Les manifestations se multiplient autour du Rectorat, bloquant régulièrement le centre de Limoges, mais aussi à Saint-Léonard-de-Noblat et à Saint-Sulpice-Laurière (87) jusqu’au fin fond de la Creuse. Menées par les syndicats, les associations de parents d’élèves, les élus, les étudiants, elles ont pour thème l’opposition à la mise en place pour la rentrée 2012 d’une carte scolaire très contestée. Hormis les suppressions de postes – 258 au total –, la fermeture programmée de deux établissements aura focalisé tous les mécontentements, provoquant dans la seconde quinzaine de janvier d’importants mouvements de foules. Au point qu’inquiète de la tournure prise par cette contestation générale, l’Académie de Limoges accepte de revoir sa copie.

Maintien des suppressions de postes - « Les sites concernés resteront ouverts pour la prochaine rentrée, dévoile Mme Delage, responsable communication du Rectorat, et ils accueilleront bel et bien des élèves. Par contre, les suppressions de postes seront maintenues, – 131 dans le premier degré, 127 dans le second – du moins à l’heure où nous parlons.. »
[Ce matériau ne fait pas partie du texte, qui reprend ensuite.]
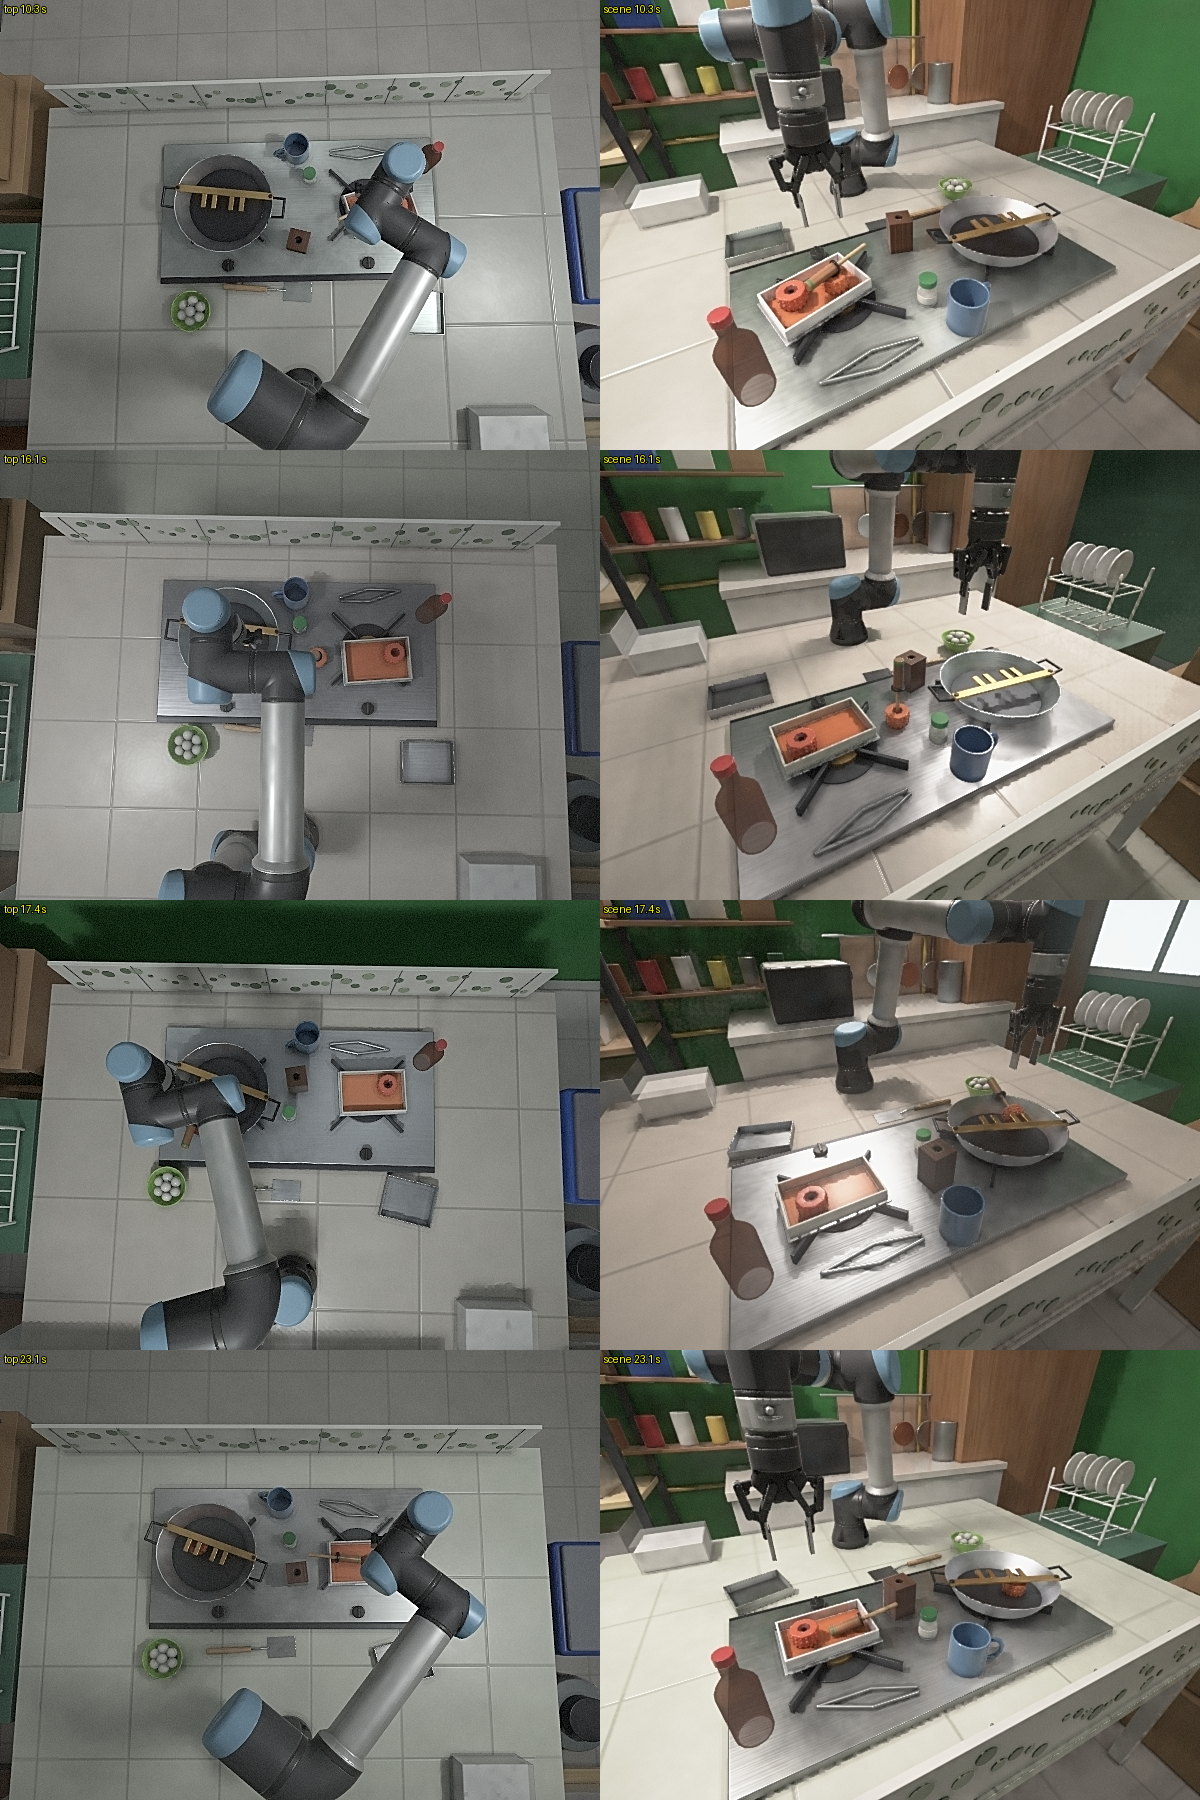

Etaient menacés le lycée professionnel limougeaud (Mas Jambot – 306 élèves) formant aux métiers du bâtiment, et l’établissement régional d’enseignement adapté (ERA) de Meymac en Corrèze avec 94 élèves en internat. S’y ajoutait la disparition du cursus littéraire du lycée de St.Léonard, qui, pour les mêmes raisons, sera également maintenu.

Avenir en suspens - « Le recteur est revenu sur sa décision suite à plusieurs tables rondes et consultations, souligne la responsable, et non à cause des manifestations. Mais l’avenir de ces sites reste suspendu, pour des raisons structurelles, notamment pour celui de Limoges qui est appelé à faire partie d’un pôle formation en déplaçant ses classes vers le Lycée Maryse Bastié. »

Ce recul ne désarme pas pour autant les opposants à la carte scolaire, qui, depuis, continuent leur mouvement. Le 31 janvier, 7 enseignants sur 10 avaient cessé leur travail, et à Bessines ou Veyrac, les écoles et collèges étaient occupées quelques jours plus tard par des parents très remontés. L’agitation devrait se poursuivre et gagner du terrain dans les semaines qui viennent.